When someone joins Google or Microsoft or Facebook, they say "I joined Google/Microsoft/Facebook". When they join Amazon, they say "I joined a FAANG company". It's amazingly how well it correlates.
Do you think that’s because Amazon is a lesser company?

I work at Amazon and I’m depressed as hell because of it - not because the work is bad, but because you people think people like me are subhuman. I’ve studied leetcode for years but apparently my IQ is just too low to get into a better company - what should I do? Is my career over, or should I just accept being considered a subhuman for the rest of my life?

I don't work at Amazon and never have, so take my opinions with a grain of salt. I have worked at multiple other "FAANG"-caliber organizations, so add a few more grains.

Let's start with the obvious: "FAANG" was a term coined by financial types, not technical types, based on stock valuations rather than any particular technical merits. Exactly what companies are in it are controversial - Microsoft has the pedigree and the culture, they just didn't have the stock price (at that time).
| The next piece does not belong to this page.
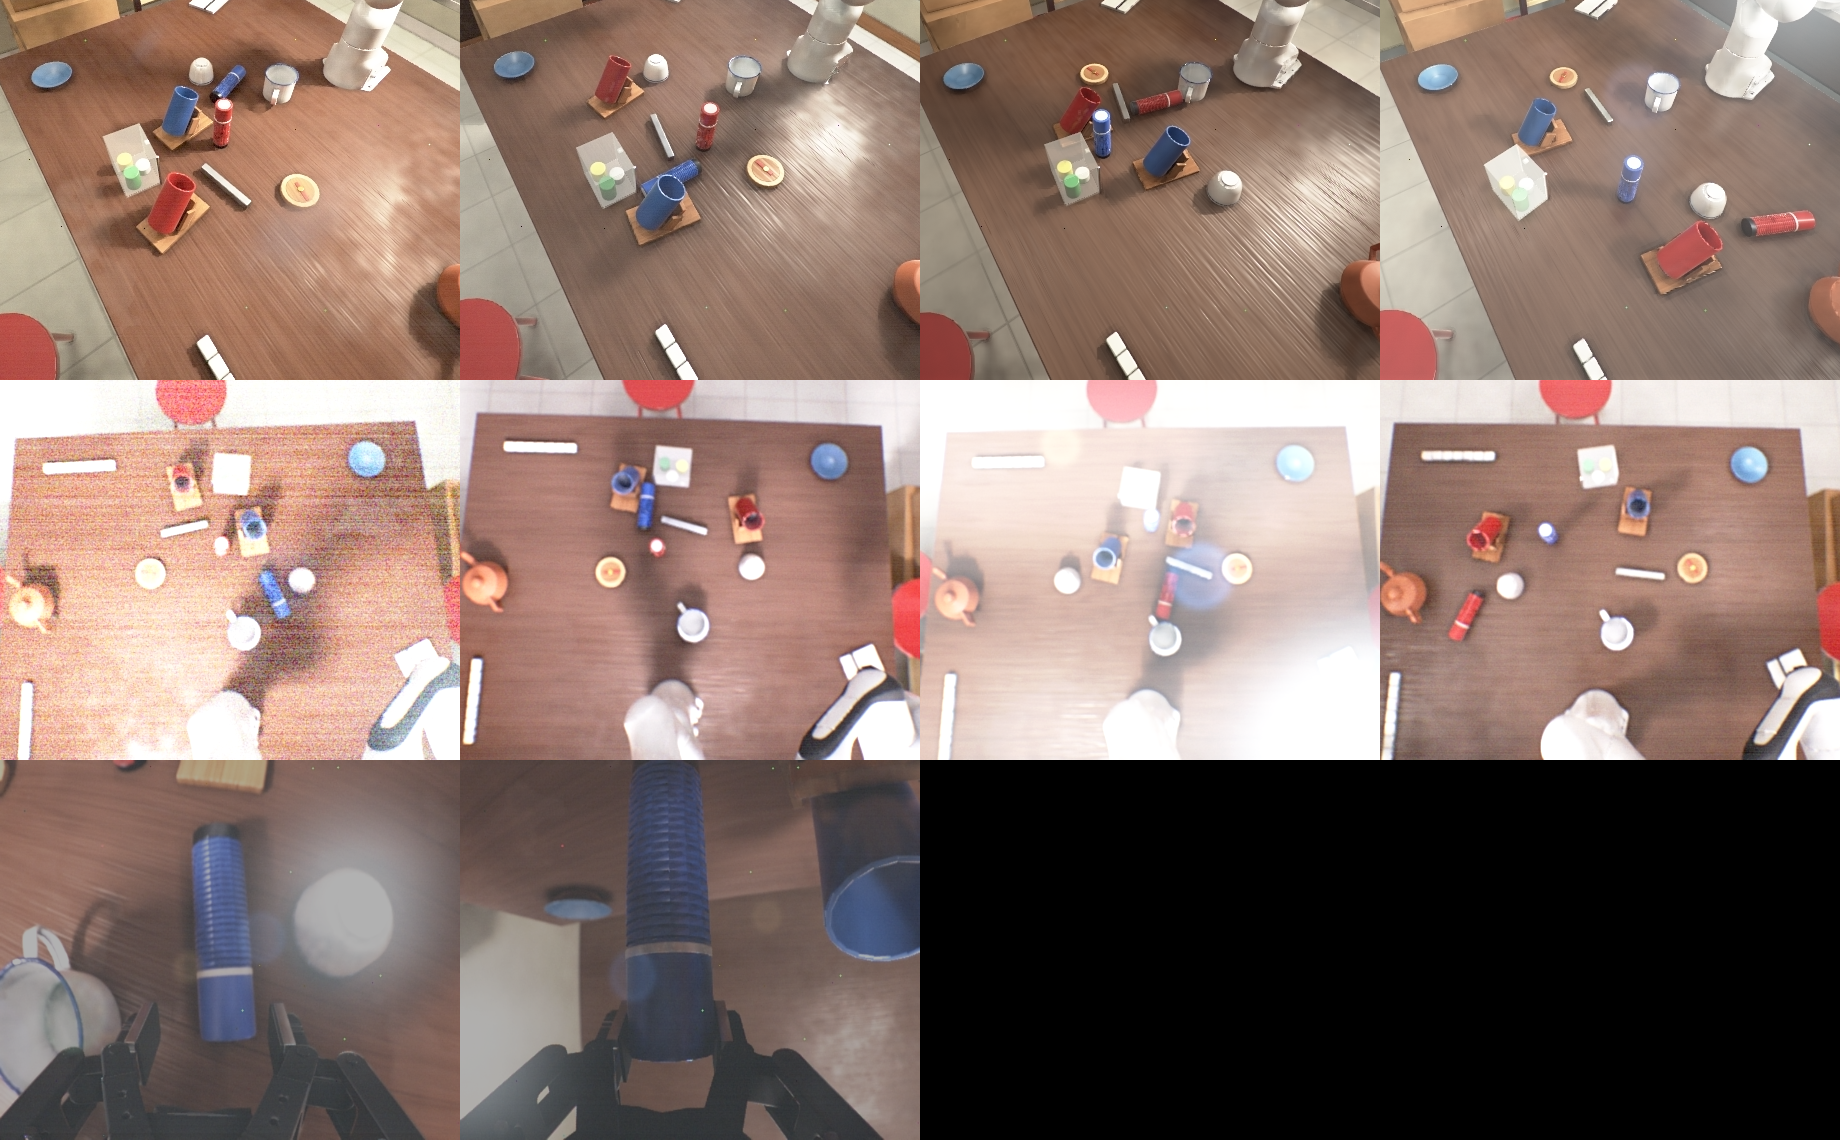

Netflix hires smart people but has never been in the same league as the rest in my personal opinion - they're too small and they have only one product.

Now, back to your question. If I had to guess, it's primarily about stigma. If I was working at Amazon, I would be fully aware of their reputation for abusive employee treatment, grinding fresh college graduates into a burnt out pulp faster than their RSUs can vest, poor work life balance, and so on. I'd be tired of answering the same questions about all of the above. I'd be aware that everyone already has their opinions about Amazon, that what I say isn't going to change much, and would probably deflect in the hope of getting interesting responses before everyone inevitably notices that my question lines up with all the feedback they've heard from their former-Amazon friends about the sad state of the internal tech stack, the working conditions, etc.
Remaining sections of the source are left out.